Indefinite Storage Capacity
The maximum storage capacity of ZFS is designed to be so large that it shouldn‘t ever be encountered in practice. For instance, a theoretical maximum size of a zpool is 256 quadrillion zebibytes (2128 bytes), your zpool can consist of a maximum number of 264 devices, and store files up to 16 exbibytes (264 bytes) large.
ZFS provides deduplication on a data block level. If you try to store the same file to the same zpool twice, only a single file will be stored. Even more, such deduplication granularity ensures that if you have a file consisting of several data blocks and you try to save the same file with a single byte changed, only this single block with a changed byte will be written on a filesystem.
Variable Block Sizes
The default block size of ZFS is 128 kilobytes, but you may change it anytime. While changing the block size will have an effect on new files only, it can have a performance impact depending on your application. For instance, the default block size of PostgreSQL is 8 kilobytes, so fetching bigger blocks from the file system may be a waste of disk bandwidth.
Copy on Write
In contrast to a traditional filesystem, every time you modify a file ZFS writes new blocks to the filesystem and, when the writing is done, ZFS updates the file‘s metadata pointers to unlink the old blocks and link to the new blocks of data. As metadata update is performed in a single operation, your system may crash in the middle of the writing process and still maintain filesystem consistency leaving you either with the old, or with the new version of a file.
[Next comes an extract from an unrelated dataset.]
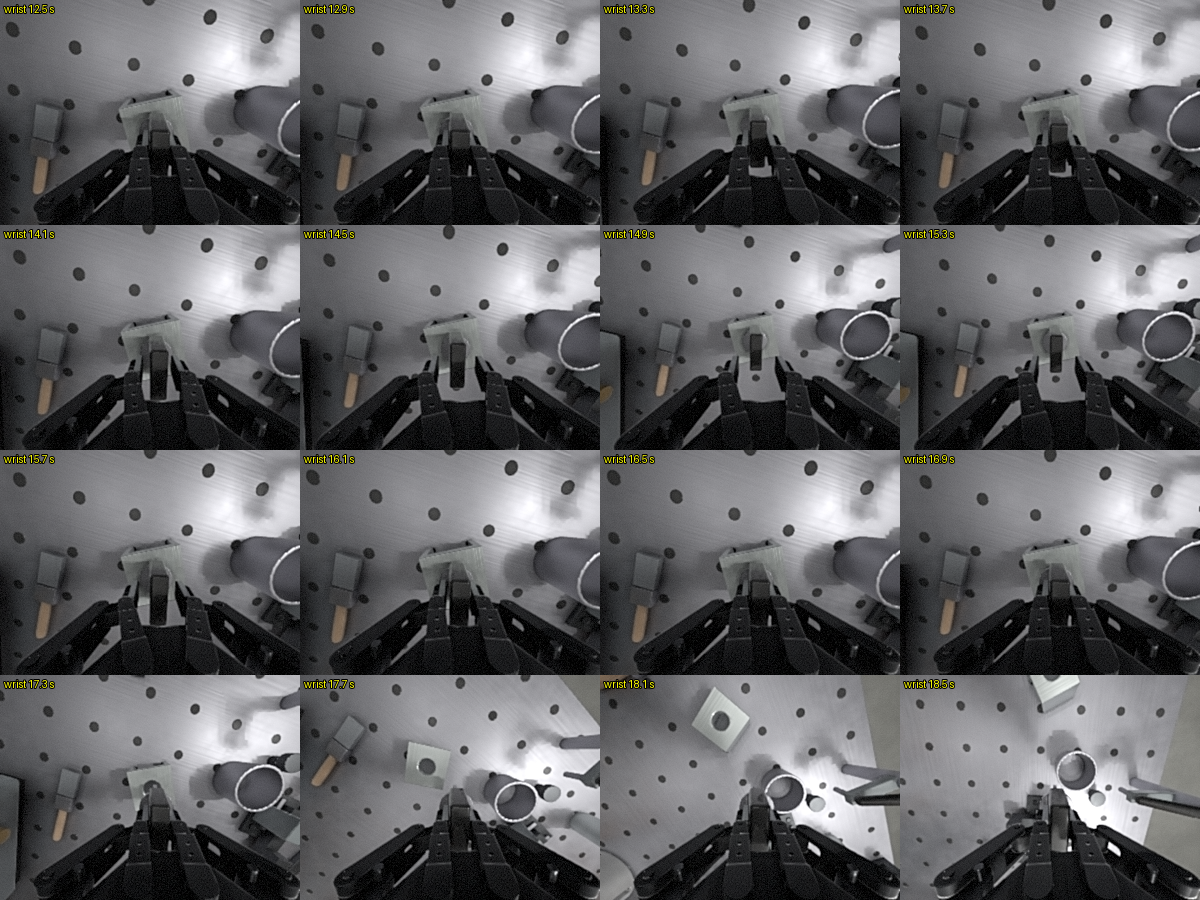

Adaptive Replacement Cache (ARC)
Rather than relying on your operating system‘s page cache ZFS has a separate caching mechanism. In addition to saving the most recently used data, which most operating systems do, ARC also weights the data by how frequently it is being used and stores it in RAM. As the ARC algorithm is much less trivial, it typically ensures an increased number of cache hits.
ZFS filesystem supports built-in compression on a zpool layer to save disk space and reduce file read time. Using LZ4 compression is recommended for nearly any use case of ZFS, since the possible CPU overhead is relatively low when compared with potential LZ4 compression gains.
Automated Data Corruption Repair
While traditional filesystems may use checksum verification on a per-block basis, ZFS checksum algorithm works on a filesystem layer. This makes it possible for ZFS to find any complete blocks written to an incorrect locations, and improve data integrity. Even more, if you have any type of redundancy – mirror or any type of zraid – on your ZFS filesystem, ZFS will not only detect corrupted data, but also self-heal by fetching the correct data from another location.
Snapshot is a read-only copy of a ZFS filesystem taken at a moment in time that tracks filesystem changes. A snapshot initially consumes no disk space, and only starts taking additional storage pool space by continuing to refecence the old data once you start making changes to the filesystem. ZFS snapshots can be created, cloned, backed up and rolled back to. By continuously creating, transfering and restoring snapshots you can create synchronization and redundancy between two or more machines.
ZFS is based on a pooled storage architecture that makes traditional volumes obsolete. All storage in a zpool is shared, and you can grow and shrink the pool automatically on demand. Let’s go through the main building blocks of ZFS filesystem – zpools, vdevs and devices.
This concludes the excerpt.